Beyond the punchline
These ideas can be extended to higher dimensions as long as we define a family of functions that is closed under differentiation and integration. For example, $y = a\sin x + b \cos x + c e^{x}$ is composed of three components and forms a function space which is closed under differentiation and integration. As this is a 3-dimensional space, its differentiating and integrating matrices are $3 \times 3$. And we don’t have to stop here. Think of $y = a\sin x + b \cos x + c e^{x} + de^{x}\sin x + fe^{x}\cos x$ — note that I used $f$ instead of $e$ to avoid confusion with $e^{x}$.
The connection between inverse operations and inverse matrices suggests that, given a function space closed under differentiation, the differentiating matrix will unfailingly render an inverse matrix that represents integration. However, this is not always the case. Consider the family of functions defined by $y = a +bx$. If we re-write $y$ as $y = ax^{0} + bx^{1}$, we can use vector notation to represent $y$ as $y = \left ( \begin{matrix} a \\ b \end{matrix} \right )$. This function space is closed under differentiation since $y’ = b = bx^{0} + 0x^{1} = \left ( \begin{matrix} b \\ 0 \end{matrix} \right )$ and hence $y’$ belongs to the function space. The differentiating matrix is therefore given by $\mathbf{M}_{\text{diff}} = \left ( \begin{matrix} 0 & 1 \\ 0 & 0 \end{matrix} \right )$. Since $\det {\mathbf{M}_{\text{diff}}} = 0$, $\mathbf{M}_{\text{diff}}$ has no inverse. Does that mean that it is not possible to integrate $y$? Of course not; we know how to integrate this function and the integral is $\int (a+bx) \d x=ax+\frac{1}{2}b{x}^{2}(+C)$. So why does $\mathbf{M}_{\text{diff}}$ have no inverse? Integration adds a quadratic term which is not a component of our family of functions. Therefore our function space is not closed under integration, i.e. integration generates a function that is outside our family of functions. As a result, $\mathbf{M}_{\text{diff}}$ is non-invertible. If $\mathbf{M}_{\text{diff}}$ had an inverse then that would be the integrating matrix and hence the function space would be closed under integration, which is not the case.

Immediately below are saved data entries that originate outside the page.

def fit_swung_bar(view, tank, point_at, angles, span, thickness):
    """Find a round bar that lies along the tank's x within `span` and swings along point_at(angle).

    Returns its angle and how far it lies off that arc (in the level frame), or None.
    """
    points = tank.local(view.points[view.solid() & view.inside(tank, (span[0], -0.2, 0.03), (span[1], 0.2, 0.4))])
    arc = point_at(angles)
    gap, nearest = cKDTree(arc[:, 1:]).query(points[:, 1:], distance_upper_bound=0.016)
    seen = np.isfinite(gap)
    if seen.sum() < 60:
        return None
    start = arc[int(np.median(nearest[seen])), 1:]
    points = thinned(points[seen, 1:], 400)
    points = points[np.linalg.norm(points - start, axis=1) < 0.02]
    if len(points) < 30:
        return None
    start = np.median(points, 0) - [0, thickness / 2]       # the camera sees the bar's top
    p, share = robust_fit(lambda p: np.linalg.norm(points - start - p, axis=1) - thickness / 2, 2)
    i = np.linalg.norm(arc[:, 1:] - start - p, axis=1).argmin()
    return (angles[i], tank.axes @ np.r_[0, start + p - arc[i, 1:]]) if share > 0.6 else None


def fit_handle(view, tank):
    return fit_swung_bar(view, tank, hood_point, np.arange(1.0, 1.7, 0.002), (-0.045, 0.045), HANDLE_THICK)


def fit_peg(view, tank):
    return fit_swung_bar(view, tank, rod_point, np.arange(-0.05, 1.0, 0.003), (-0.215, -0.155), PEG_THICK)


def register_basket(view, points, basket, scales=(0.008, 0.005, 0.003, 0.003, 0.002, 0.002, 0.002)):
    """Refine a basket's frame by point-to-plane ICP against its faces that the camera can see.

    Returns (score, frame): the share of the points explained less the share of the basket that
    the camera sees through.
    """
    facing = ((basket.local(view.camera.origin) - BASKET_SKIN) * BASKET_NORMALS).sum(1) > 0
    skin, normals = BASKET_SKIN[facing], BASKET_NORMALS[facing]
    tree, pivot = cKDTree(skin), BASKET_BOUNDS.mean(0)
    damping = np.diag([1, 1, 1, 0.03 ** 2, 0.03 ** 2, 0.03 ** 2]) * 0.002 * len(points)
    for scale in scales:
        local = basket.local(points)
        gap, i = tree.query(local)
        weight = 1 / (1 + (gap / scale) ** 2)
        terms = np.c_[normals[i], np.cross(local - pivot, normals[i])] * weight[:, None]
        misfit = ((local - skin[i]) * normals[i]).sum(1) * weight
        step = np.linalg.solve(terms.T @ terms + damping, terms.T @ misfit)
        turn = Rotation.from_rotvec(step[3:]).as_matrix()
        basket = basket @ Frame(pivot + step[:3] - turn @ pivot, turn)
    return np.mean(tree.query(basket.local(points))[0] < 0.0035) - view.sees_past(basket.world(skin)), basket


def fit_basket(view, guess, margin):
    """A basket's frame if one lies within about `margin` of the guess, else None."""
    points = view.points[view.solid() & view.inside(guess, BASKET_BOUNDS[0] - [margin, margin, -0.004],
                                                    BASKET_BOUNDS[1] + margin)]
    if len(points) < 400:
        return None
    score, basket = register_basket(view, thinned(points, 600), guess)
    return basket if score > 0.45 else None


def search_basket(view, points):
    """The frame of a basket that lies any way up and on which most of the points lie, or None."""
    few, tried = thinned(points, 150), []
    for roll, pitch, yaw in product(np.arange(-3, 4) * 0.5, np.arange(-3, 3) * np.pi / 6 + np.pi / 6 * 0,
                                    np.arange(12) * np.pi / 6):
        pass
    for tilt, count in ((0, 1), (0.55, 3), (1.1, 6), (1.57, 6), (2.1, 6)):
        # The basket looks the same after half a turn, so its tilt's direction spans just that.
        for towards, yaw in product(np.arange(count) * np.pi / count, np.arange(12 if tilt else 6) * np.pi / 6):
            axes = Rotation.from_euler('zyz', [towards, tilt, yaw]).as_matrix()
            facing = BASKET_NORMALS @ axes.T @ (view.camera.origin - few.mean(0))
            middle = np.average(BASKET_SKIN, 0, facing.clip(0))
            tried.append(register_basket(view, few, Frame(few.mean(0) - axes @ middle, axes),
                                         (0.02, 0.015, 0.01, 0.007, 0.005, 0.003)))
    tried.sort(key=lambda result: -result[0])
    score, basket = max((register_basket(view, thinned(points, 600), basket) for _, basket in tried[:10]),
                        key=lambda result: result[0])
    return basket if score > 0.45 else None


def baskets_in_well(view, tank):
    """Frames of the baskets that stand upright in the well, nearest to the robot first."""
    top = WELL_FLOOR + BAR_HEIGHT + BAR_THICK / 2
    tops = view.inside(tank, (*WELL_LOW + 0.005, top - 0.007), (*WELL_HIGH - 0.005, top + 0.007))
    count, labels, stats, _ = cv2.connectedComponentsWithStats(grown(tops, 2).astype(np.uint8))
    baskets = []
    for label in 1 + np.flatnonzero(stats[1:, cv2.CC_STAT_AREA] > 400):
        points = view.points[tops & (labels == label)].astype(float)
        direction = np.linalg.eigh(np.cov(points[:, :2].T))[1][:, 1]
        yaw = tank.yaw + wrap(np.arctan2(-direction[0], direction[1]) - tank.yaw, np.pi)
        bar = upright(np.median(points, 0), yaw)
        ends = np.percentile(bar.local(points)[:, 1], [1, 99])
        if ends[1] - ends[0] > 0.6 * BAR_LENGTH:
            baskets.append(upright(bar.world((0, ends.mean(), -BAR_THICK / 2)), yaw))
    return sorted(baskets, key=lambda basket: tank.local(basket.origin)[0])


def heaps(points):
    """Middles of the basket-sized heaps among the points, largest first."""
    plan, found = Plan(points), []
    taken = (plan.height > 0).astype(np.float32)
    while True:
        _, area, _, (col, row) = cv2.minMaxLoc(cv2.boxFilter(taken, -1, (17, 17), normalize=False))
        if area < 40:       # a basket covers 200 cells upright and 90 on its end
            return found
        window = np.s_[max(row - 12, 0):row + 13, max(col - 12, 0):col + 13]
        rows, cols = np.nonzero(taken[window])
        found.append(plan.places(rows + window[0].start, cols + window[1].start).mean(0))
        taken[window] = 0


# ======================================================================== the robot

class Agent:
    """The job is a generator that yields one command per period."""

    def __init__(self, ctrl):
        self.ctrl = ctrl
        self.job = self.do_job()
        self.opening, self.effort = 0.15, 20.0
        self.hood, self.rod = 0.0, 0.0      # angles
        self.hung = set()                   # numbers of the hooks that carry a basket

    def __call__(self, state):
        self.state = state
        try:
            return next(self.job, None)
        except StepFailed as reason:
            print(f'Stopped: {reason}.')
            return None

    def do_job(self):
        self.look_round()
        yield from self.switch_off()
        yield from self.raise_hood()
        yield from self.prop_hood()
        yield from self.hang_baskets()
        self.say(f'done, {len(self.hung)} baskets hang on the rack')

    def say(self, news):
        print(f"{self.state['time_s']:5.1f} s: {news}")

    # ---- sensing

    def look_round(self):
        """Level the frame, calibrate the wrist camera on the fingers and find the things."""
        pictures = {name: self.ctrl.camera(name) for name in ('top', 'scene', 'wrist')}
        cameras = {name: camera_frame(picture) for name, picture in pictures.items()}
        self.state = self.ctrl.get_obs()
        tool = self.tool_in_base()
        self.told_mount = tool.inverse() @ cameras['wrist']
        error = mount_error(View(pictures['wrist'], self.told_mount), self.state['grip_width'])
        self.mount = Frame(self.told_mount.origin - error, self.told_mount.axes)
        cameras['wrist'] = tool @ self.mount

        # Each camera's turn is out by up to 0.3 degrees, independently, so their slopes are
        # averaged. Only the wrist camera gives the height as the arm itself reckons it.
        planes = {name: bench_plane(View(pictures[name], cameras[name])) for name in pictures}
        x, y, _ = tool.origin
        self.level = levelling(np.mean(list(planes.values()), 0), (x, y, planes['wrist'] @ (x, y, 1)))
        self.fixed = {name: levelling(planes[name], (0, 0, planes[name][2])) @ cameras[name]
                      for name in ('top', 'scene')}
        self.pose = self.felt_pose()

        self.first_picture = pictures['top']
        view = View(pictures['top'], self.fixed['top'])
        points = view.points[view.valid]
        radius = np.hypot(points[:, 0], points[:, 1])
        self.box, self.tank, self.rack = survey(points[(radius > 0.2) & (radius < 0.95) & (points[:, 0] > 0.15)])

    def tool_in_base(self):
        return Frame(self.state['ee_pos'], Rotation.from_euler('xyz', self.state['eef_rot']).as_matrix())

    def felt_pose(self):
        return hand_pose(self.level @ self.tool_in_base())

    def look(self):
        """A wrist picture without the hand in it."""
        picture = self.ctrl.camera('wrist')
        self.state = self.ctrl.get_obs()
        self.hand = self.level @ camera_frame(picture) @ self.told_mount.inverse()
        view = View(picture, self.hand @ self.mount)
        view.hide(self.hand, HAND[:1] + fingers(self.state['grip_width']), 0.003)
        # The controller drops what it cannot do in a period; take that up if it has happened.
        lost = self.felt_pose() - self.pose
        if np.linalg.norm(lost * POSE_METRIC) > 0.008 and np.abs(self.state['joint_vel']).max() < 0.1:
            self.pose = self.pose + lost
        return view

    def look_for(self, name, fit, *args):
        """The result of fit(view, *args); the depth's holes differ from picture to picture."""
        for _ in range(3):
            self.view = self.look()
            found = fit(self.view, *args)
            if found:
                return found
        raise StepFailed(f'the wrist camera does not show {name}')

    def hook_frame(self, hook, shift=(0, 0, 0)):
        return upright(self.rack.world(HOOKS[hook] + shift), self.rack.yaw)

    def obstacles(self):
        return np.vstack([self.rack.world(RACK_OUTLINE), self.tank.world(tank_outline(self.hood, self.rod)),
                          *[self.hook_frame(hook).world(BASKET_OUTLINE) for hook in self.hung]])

We have re-invented the 2D space as a function space. In our new construct, vectors represent functions and we can find matrix transformations that map functions to their derivatives and vice versa. Inherent properties of invertibility are preserved and we can even extend all these concepts to higher dimensions. Function space appears in various areas of mathematics from set theory to topology, but this particular use of matrices is not that well known. This seems the right place to profess our debt to Prof. FEA Johnson who teaches this topic at UCL.
I wonder if this more abstract approach to the Cartesian plane would be of any use in urban planning. Perhaps coordinate pairs could represent subjective qualities such as excitement and joy instead of addresses. Just imagine what Manhattan would look like.